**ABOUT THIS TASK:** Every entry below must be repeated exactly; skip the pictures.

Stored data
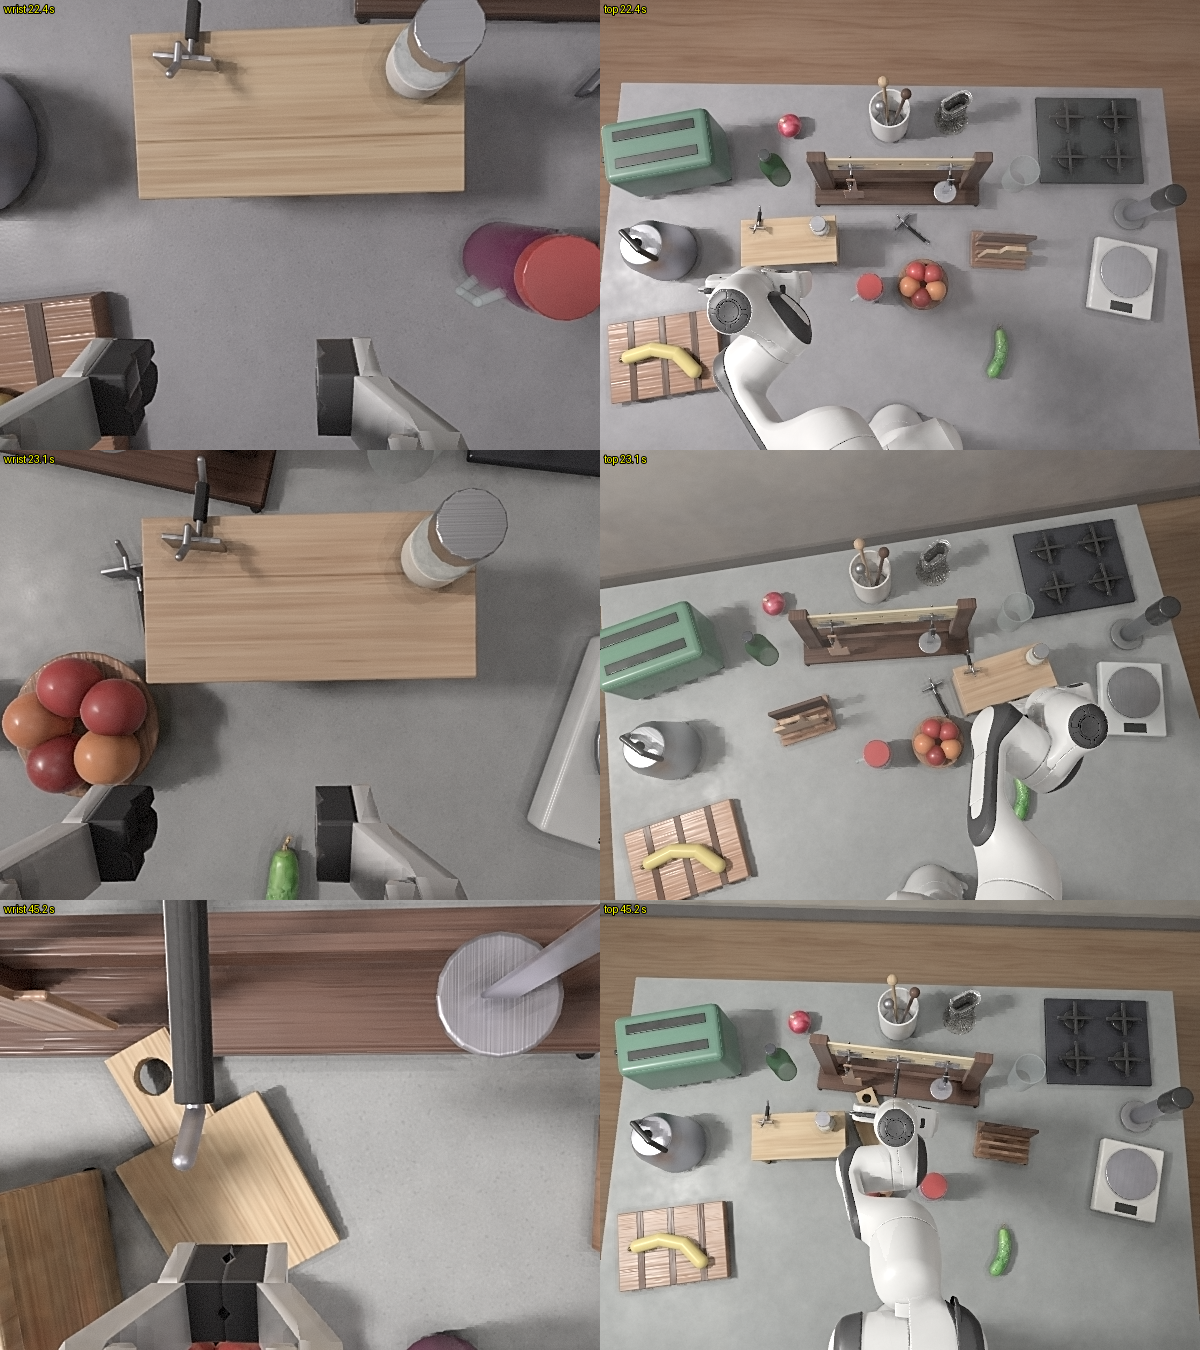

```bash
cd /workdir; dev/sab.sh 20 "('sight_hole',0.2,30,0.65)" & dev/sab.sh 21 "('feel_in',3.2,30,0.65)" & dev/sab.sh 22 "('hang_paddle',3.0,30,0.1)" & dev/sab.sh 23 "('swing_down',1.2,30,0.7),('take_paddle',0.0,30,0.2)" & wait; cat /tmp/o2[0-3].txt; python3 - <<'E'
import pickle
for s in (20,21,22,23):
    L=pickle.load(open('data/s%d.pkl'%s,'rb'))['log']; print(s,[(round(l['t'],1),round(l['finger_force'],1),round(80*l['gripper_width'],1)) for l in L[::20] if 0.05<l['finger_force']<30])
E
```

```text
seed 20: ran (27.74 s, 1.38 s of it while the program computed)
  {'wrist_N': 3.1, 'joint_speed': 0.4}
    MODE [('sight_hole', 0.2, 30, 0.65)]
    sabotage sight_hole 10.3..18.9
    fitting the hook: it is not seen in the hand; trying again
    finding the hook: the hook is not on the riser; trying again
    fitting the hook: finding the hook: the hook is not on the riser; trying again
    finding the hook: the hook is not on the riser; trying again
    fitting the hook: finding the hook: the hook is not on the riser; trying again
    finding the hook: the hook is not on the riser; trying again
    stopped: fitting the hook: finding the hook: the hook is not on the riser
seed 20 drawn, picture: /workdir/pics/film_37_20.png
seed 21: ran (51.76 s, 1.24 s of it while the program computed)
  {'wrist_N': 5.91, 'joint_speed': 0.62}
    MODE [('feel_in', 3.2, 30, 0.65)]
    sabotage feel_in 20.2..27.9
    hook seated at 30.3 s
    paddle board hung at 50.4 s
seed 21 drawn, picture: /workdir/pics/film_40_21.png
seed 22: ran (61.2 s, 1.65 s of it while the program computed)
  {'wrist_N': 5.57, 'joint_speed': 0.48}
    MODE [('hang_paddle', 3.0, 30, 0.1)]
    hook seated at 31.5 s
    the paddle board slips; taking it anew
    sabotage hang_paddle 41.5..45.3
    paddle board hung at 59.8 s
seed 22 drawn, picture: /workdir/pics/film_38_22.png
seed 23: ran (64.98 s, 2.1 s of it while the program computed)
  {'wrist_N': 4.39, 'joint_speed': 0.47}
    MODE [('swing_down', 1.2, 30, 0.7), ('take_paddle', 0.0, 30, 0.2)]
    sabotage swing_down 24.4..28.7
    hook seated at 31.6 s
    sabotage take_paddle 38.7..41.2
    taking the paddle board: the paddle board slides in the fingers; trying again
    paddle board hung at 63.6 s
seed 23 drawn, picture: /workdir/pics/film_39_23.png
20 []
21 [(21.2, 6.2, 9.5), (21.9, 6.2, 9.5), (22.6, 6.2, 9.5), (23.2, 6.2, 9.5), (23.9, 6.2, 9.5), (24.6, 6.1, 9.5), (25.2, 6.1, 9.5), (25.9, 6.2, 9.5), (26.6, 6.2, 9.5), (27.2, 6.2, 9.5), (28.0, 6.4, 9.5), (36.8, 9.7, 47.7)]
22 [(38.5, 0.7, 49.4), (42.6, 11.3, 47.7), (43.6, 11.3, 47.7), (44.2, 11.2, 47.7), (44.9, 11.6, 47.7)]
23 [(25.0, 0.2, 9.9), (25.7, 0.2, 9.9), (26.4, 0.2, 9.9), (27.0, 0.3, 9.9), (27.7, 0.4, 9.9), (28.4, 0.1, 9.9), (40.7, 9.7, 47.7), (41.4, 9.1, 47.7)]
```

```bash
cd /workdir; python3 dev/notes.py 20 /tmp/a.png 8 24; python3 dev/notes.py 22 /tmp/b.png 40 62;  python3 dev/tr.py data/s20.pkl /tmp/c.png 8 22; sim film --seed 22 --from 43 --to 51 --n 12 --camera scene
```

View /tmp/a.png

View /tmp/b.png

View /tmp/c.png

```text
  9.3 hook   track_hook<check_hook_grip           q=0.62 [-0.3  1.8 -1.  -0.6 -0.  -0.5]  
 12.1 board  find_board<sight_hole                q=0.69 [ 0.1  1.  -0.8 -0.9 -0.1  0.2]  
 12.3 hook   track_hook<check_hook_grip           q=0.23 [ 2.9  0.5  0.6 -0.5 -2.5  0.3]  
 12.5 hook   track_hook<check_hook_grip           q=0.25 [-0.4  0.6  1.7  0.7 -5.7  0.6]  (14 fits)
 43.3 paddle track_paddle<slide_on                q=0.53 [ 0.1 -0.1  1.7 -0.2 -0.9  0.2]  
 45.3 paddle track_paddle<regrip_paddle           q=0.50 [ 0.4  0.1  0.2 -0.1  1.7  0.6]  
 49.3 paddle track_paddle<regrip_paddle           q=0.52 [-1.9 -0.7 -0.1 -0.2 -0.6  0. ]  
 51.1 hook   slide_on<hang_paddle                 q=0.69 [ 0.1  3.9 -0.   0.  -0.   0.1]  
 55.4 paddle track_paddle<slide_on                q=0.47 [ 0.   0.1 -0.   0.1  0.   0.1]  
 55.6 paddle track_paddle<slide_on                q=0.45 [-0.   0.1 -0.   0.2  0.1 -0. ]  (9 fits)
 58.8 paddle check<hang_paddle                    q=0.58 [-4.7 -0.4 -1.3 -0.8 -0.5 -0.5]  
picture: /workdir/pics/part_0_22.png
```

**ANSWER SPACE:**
```bash
cd /workdir; dev/sab.sh 20 "('sight_hole',0.2,30,0.65)" & dev/sab.sh 21 "('feel_in',3.2,30,0.65)" & dev/sab.sh 22 "('hang_paddle',3.0,30,0.1)" & dev/sab.sh 23 "('swing_down',1.2,30,0.7),('take_paddle',0.0,30,0.2)" & wait; cat /tmp/o2[0-3].txt; python3 - <<'E'
import pickle
for s in (20,21,22,23):
    L=pickle.load(open('data/s%d.pkl'%s,'rb'))['log']; print(s,[(round(l['t'],1),round(l['finger_force'],1),round(80*l['gripper_width'],1)) for l in L[::20] if 0.05<l['finger_force']<30])
E
```

```text
seed 20: ran (27.74 s, 1.38 s of it while the program computed)
  {'wrist_N': 3.1, 'joint_speed': 0.4}
    MODE [('sight_hole', 0.2, 30, 0.65)]
    sabotage sight_hole 10.3..18.9
    fitting the hook: it is not seen in the hand; trying again
    finding the hook: the hook is not on the riser; trying again
    fitting the hook: finding the hook: the hook is not on the riser; trying again
    finding the hook: the hook is not on the riser; trying again
    fitting the hook: finding the hook: the hook is not on the riser; trying again
    finding the hook: the hook is not on the riser; trying again
    stopped: fitting the hook: finding the hook: the hook is not on the riser
seed 20 drawn, picture: /workdir/pics/film_37_20.png
seed 21: ran (51.76 s, 1.24 s of it while the program computed)
  {'wrist_N': 5.91, 'joint_speed': 0.62}
    MODE [('feel_in', 3.2, 30, 0.65)]
    sabotage feel_in 20.2..27.9
    hook seated at 30.3 s
    paddle board hung at 50.4 s
seed 21 drawn, picture: /workdir/pics/film_40_21.png
seed 22: ran (61.2 s, 1.65 s of it while the program computed)
  {'wrist_N': 5.57, 'joint_speed': 0.48}
    MODE [('hang_paddle', 3.0, 30, 0.1)]
    hook seated at 31.5 s
    the paddle board slips; taking it anew
    sabotage hang_paddle 41.5..45.3
    paddle board hung at 59.8 s
seed 22 drawn, picture: /workdir/pics/film_38_22.png
seed 23: ran (64.98 s, 2.1 s of it while the program computed)
  {'wrist_N': 4.39, 'joint_speed': 0.47}
    MODE [('swing_down', 1.2, 30, 0.7), ('take_paddle', 0.0, 30, 0.2)]
    sabotage swing_down 24.4..28.7
    hook seated at 31.6 s
    sabotage take_paddle 38.7..41.2
    taking the paddle board: the paddle board slides in the fingers; trying again
    paddle board hung at 63.6 s
seed 23 drawn, picture: /workdir/pics/film_39_23.png
20 []
21 [(21.2, 6.2, 9.5), (21.9, 6.2, 9.5), (22.6, 6.2, 9.5), (23.2, 6.2, 9.5), (23.9, 6.2, 9.5), (24.6, 6.1, 9.5), (25.2, 6.1, 9.5), (25.9, 6.2, 9.5), (26.6, 6.2, 9.5), (27.2, 6.2, 9.5), (28.0, 6.4, 9.5), (36.8, 9.7, 47.7)]
22 [(38.5, 0.7, 49.4), (42.6, 11.3, 47.7), (43.6, 11.3, 47.7), (44.2, 11.2, 47.7), (44.9, 11.6, 47.7)]
23 [(25.0, 0.2, 9.9), (25.7, 0.2, 9.9), (26.4, 0.2, 9.9), (27.0, 0.3, 9.9), (27.7, 0.4, 9.9), (28.4, 0.1, 9.9), (40.7, 9.7, 47.7), (41.4, 9.1, 47.7)]
```

```bash
cd /workdir; python3 dev/notes.py 20 /tmp/a.png 8 24; python3 dev/notes.py 22 /tmp/b.png 40 62;  python3 dev/tr.py data/s20.pkl /tmp/c.png 8 22; sim film --seed 22 --from 43 --to 51 --n 12 --camera scene
```

View /tmp/a.png

View /tmp/b.png

View /tmp/c.png

```text
  9.3 hook   track_hook<check_hook_grip           q=0.62 [-0.3  1.8 -1.  -0.6 -0.  -0.5]  
 12.1 board  find_board<sight_hole                q=0.69 [ 0.1  1.  -0.8 -0.9 -0.1  0.2]  
 12.3 hook   track_hook<check_hook_grip           q=0.23 [ 2.9  0.5  0.6 -0.5 -2.5  0.3]  
 12.5 hook   track_hook<check_hook_grip           q=0.25 [-0.4  0.6  1.7  0.7 -5.7  0.6]  (14 fits)
 43.3 paddle track_paddle<slide_on                q=0.53 [ 0.1 -0.1  1.7 -0.2 -0.9  0.2]  
 45.3 paddle track_paddle<regrip_paddle           q=0.50 [ 0.4  0.1  0.2 -0.1  1.7  0.6]  
 49.3 paddle track_paddle<regrip_paddle           q=0.52 [-1.9 -0.7 -0.1 -0.2 -0.6  0. ]  
 51.1 hook   slide_on<hang_paddle                 q=0.69 [ 0.1  3.9 -0.   0.  -0.   0.1]  
 55.4 paddle track_paddle<slide_on                q=0.47 [ 0.   0.1 -0.   0.1  0.   0.1]  
 55.6 paddle track_paddle<slide_on                q=0.45 [-0.   0.1 -0.   0.2  0.1 -0. ]  (9 fits)
 58.8 paddle check<hang_paddle                    q=0.58 [-4.7 -0.4 -1.3 -0.8 -0.5 -0.5]  
picture: /workdir/pics/part_0_22.png
```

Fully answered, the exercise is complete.